Harnessing AI to Predict Rheumatoid Arthritis
Fan Zhang, PhD, an assistant professor at the University of Colorado Department of Medicine’s Division of Rheumatology, is using artificial intelligence (AI) to combat rheumatoid arthritis (RA). Zhang, also affiliated with the Department of Biomedical Informatics on the CU Anschutz Medical Campus, recently received a grant from the Arthritis Foundation to further her work in predicting the onset of RA. A new paper details the latest steps in her research.
Zhang’s research focuses on developing computational machine learning methods, using algorithms to learn from data to predict RA and other autoimmune diseases. She draws on large-scale clinical and preclinical single-cell datasets. According to Zhang, this work could drive targeted interventions and prevent the disease’s progression. “We focus on enhancing disease prediction, ultimately enabling early disease prevention.”

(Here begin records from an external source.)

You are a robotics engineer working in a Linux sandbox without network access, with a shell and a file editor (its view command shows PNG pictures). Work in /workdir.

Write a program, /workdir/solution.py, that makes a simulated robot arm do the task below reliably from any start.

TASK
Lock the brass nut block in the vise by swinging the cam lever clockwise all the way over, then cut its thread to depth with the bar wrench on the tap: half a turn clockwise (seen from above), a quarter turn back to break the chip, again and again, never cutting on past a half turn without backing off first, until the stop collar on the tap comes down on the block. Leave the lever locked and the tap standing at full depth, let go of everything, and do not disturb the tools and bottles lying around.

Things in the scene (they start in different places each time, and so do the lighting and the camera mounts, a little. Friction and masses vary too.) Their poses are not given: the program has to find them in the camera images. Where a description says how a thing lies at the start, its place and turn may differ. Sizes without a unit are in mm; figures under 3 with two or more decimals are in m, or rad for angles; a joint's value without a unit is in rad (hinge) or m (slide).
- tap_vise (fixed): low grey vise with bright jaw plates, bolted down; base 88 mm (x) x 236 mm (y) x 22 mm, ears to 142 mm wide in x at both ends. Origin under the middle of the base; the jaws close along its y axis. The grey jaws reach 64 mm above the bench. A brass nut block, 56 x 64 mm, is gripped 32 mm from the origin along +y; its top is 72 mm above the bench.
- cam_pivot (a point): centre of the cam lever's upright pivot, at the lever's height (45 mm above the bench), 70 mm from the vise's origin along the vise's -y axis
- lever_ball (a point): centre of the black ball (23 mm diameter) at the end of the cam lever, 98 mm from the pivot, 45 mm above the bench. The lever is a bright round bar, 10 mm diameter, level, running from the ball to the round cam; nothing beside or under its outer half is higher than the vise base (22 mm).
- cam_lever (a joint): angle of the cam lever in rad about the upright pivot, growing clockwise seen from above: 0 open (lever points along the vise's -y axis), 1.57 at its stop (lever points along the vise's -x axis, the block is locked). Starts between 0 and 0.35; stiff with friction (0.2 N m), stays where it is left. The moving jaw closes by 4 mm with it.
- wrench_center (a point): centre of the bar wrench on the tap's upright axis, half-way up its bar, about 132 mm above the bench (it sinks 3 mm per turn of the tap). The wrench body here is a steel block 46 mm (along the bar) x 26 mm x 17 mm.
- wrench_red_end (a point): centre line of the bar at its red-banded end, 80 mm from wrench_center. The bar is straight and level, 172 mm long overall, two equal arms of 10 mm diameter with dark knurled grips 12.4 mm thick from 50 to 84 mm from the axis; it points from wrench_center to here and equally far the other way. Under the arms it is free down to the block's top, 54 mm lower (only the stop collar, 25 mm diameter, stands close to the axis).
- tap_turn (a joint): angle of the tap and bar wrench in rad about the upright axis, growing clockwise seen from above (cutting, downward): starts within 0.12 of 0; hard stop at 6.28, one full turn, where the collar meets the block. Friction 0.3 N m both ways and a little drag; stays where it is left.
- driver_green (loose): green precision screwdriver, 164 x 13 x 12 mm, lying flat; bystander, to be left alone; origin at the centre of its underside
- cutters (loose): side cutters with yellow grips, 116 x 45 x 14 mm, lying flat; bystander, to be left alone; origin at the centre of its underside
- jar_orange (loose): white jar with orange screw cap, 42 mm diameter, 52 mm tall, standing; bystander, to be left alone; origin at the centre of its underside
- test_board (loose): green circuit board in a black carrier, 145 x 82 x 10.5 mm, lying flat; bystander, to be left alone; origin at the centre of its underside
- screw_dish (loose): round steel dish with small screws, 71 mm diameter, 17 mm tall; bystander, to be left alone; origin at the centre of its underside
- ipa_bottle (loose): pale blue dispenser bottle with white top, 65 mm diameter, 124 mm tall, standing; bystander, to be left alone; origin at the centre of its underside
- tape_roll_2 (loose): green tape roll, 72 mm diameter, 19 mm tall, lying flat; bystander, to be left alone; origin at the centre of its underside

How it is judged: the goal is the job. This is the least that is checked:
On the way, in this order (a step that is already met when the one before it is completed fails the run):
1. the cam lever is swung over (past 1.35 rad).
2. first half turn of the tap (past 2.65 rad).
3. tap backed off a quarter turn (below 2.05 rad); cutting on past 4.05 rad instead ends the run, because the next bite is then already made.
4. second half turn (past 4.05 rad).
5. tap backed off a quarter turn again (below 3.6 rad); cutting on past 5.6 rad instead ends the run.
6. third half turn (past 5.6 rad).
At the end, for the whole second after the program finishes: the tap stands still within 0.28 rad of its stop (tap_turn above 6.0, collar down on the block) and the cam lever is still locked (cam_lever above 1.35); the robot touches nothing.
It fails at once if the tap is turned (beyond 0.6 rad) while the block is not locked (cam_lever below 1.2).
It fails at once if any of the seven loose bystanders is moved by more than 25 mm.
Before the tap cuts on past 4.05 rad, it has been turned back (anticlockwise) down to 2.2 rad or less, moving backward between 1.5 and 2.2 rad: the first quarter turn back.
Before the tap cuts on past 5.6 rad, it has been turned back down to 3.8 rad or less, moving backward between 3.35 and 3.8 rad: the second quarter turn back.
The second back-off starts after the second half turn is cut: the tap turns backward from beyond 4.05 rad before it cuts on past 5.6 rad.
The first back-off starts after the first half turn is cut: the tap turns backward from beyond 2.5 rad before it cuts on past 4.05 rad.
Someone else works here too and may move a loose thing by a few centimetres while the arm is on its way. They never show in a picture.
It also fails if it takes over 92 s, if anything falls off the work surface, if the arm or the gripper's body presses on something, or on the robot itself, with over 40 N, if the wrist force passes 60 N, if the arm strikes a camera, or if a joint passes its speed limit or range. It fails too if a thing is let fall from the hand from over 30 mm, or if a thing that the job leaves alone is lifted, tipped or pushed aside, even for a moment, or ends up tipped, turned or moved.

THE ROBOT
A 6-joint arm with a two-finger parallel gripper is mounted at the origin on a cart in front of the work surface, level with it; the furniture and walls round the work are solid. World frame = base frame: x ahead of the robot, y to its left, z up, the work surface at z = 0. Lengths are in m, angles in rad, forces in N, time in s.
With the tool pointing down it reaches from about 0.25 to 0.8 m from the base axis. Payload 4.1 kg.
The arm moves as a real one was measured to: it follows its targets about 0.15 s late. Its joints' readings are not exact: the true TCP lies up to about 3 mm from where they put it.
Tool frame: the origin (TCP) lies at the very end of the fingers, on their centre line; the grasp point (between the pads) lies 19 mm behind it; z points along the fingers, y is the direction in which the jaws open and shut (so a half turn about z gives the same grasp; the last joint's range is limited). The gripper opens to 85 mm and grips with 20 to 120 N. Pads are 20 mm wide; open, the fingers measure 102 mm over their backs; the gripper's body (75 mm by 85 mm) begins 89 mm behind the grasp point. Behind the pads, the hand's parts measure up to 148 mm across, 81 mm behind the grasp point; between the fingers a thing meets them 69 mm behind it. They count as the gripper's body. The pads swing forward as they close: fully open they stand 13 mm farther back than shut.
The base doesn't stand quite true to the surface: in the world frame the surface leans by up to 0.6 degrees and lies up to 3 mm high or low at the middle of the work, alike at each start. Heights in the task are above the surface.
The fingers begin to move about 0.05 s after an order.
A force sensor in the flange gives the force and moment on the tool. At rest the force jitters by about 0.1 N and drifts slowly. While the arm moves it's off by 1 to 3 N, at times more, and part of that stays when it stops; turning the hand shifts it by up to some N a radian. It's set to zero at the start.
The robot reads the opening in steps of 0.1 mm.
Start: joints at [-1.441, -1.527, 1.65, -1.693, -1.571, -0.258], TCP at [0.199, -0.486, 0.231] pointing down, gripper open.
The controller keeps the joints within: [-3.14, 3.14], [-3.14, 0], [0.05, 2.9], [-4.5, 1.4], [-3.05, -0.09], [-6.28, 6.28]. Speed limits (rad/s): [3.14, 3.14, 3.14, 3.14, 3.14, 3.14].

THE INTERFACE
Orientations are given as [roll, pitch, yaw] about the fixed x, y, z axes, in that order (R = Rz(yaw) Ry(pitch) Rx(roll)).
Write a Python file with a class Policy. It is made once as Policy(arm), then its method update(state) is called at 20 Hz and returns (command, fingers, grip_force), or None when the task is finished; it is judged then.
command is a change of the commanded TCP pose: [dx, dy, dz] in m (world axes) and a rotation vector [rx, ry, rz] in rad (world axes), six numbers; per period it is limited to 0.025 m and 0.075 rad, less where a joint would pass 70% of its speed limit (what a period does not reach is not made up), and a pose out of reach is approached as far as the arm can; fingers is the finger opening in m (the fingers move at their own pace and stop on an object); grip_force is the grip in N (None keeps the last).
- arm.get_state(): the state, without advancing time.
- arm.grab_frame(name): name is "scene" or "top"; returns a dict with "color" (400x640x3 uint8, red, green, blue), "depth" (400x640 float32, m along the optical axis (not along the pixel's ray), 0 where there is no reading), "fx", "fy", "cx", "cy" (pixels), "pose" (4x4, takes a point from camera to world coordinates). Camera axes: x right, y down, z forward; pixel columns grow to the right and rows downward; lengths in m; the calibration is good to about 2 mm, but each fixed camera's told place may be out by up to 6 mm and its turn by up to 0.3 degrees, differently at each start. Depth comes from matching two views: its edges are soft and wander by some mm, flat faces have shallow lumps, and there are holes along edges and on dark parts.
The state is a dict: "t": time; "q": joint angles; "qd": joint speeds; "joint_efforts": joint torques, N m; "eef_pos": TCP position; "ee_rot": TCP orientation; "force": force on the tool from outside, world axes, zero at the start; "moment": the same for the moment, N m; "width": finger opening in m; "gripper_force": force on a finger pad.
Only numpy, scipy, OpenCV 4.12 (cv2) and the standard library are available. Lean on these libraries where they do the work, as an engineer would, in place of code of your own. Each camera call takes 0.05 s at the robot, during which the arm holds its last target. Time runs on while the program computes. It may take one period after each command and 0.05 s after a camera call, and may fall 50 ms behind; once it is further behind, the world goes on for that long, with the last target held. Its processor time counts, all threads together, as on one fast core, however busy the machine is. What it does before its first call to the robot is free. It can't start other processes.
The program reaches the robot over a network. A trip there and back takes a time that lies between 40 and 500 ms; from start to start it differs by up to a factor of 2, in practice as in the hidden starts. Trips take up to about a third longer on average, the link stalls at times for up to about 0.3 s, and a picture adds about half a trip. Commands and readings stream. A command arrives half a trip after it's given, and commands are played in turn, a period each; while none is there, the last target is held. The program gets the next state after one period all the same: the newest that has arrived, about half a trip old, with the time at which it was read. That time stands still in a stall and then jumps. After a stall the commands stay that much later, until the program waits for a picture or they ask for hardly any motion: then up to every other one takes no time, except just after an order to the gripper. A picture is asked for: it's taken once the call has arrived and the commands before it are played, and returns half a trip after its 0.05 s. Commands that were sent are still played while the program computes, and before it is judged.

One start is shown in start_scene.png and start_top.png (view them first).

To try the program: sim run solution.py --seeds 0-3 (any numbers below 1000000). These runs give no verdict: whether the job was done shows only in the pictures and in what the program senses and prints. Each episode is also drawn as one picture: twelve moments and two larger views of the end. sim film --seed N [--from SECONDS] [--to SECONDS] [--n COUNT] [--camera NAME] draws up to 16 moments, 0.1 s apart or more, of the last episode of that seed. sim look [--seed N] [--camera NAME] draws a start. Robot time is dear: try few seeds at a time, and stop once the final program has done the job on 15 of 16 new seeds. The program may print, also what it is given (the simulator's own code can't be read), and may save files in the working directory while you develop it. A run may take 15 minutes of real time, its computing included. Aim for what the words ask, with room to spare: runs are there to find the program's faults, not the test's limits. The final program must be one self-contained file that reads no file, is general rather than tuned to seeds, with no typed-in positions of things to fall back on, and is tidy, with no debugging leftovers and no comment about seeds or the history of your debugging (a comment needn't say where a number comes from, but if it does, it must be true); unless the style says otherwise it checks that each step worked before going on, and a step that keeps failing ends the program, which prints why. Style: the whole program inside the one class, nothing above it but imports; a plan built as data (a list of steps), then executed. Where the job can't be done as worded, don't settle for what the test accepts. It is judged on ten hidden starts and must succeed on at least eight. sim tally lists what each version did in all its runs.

The Challenge of Early Prediction
While there’s been significant research into treating RA after diagnosis, there are fewer studies on developing preventive strategies and identifying who is at risk of developing RA in the coming years. RA is a chronic autoimmune disease affecting about 18 million people worldwide, 1.5 million in the United States. It causes the body’s immune system to attack healthy tissue, resulting in inflammation, pain, and often, joint stiffness. Treatments exist to reduce inflammation, but there are no effective preventative treatments or cures.
The cause of RA is uncertain, though linked to specific genes triggered by external factors. Research indicates that many people with preclinical abnormalities experience immunological abnormalities years before symptoms appear. However, the symptom-free period can vary significantly, and some never develop the disease.
Zhang explains that her work functions as a “bridge” between data science and translational medicine. “Our research is very interdisciplinary,” Zhang says. “We have large-scale data from patients with autoimmune disease, so that gives us the opportunity to apply our AI tools to various cohorts of patients.”
Pinpointing Key Immunological Changes
Zhang’s team analyzes data on genetics, genomics, epigenetics, protein, and other factors from individual cells over long periods, known as single-cell multi-modal sequencing.
The study, “Deep immunophenotyping reveals circulating activated lymphocytes in individuals at risk for rheumatoid arthritis,” published March 17 in The Journal of Clinical Investigation, lays the groundwork for her next phase of research, supported by a new $150,000 Arthritis Foundation grant. Zhang’s lab will apply its computational tools to complex datasets from a large preclinical trial called StopRA, strengthening her collaboration with CU rheumatologist Kevin Deane, MD, PhD. The goal is to pinpoint immune system changes associated with the progression from preclinical RA to symptomatic RA.
Zhang and her colleagues analyzed RNA and protein expression in cells, comparing people at risk of RA to those with symptoms and healthy individuals. They found significant differences in certain immune cells, particularly the expansion of specific T cell subtypes, in the at-risk group. Zhang says that those cells “could be a promising marker” for RA onset and could lead to better prevention strategies. She cautions markers are not yet reliable and will require larger, more geographically diverse datasets.
Zhang is the corresponding author of the publication. Jun Inamo, MD, PhD, her lab’s postdoctoral fellow, is the first author. Deane and V. Michael Holers, MD, a rheumatology colleague, are among the co-senior authors.
Zhang, who has been at CU Anschutz for just over three years, says the Aurora campus is ideally suited for this collaborative research, stating, “with all the expertise and resources surrounding you. This is one of the leading places for autoimmune disease research for translational impact.”
Journal Reference
Inamo, J., et al. (2025). Deep immunophenotyping reveals circulating activated lymphocytes in individuals at risk for rheumatoid arthritis. Journal of Clinical Investigation. doi.org/10.1172/jci185217.